There is so much going on in the world of MS studies for a cure. I read the other day they are looking into bone marrow now, thinking that each person's bone marrow may carry things that could possibly be used to help fight MS. There is research going on that is finding ways to keep people from developing MS in the first place. Medicine is far better than it was in helping patients even just 12 years ago when I was working with MS patients. I only pray that a cure will be found within the next few years to help my young friends and I live mostly normal lives. I'm grateful to those taking the time to find a cure and to those who donate to the cause.

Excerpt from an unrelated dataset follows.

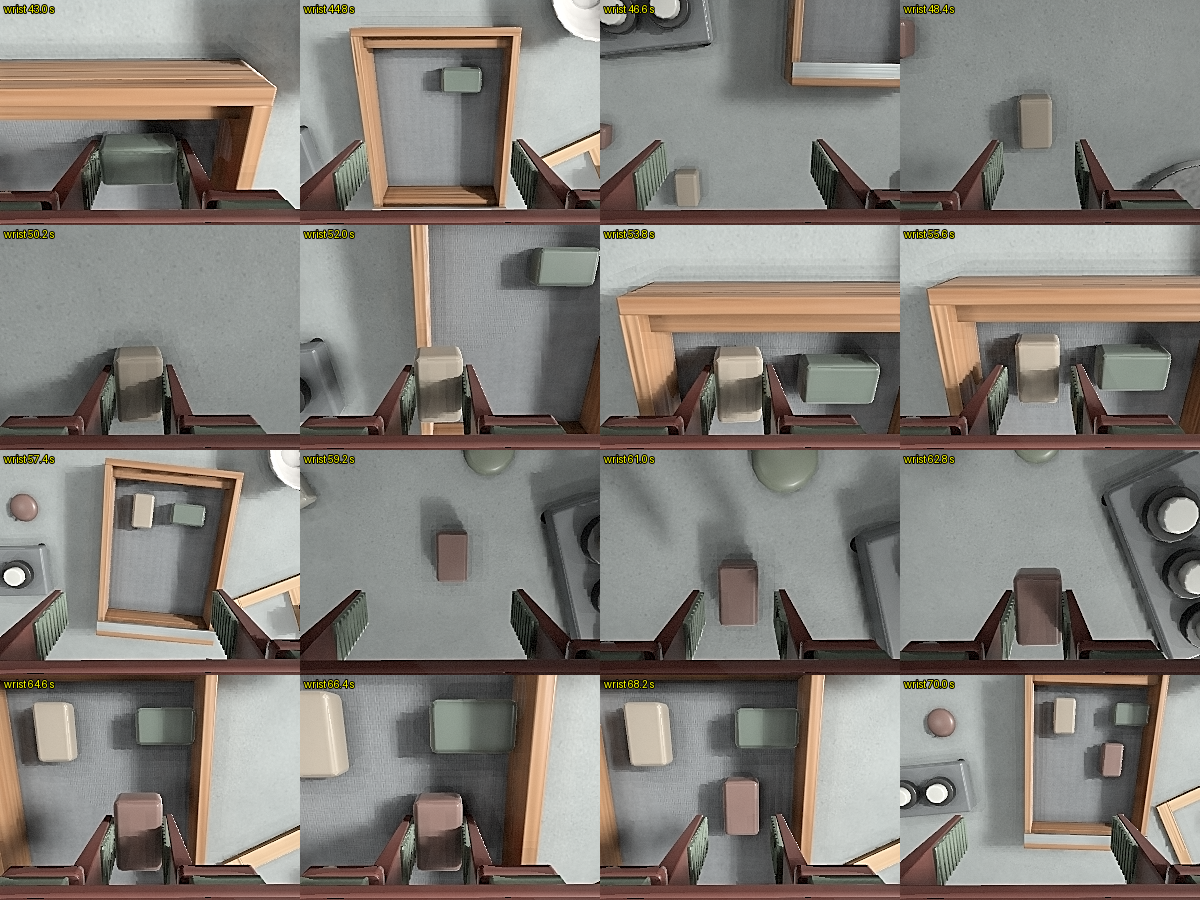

I was hoping to set up a team for the MS walk, but seeing as I am expecting and have MS, I am doubly tired and just want to hibernate. I will be all over that next year though, so watch out!I'm just rambling on now. But wanted to do my part in posting for the National MS Awareness Week. Here's to all my friends who suffer from this disease and to all those throughout the world who are part of this MS family. Thank you for your examples to me of courage, strength and Faith. May we all one day, live in a world free of MS!!!!!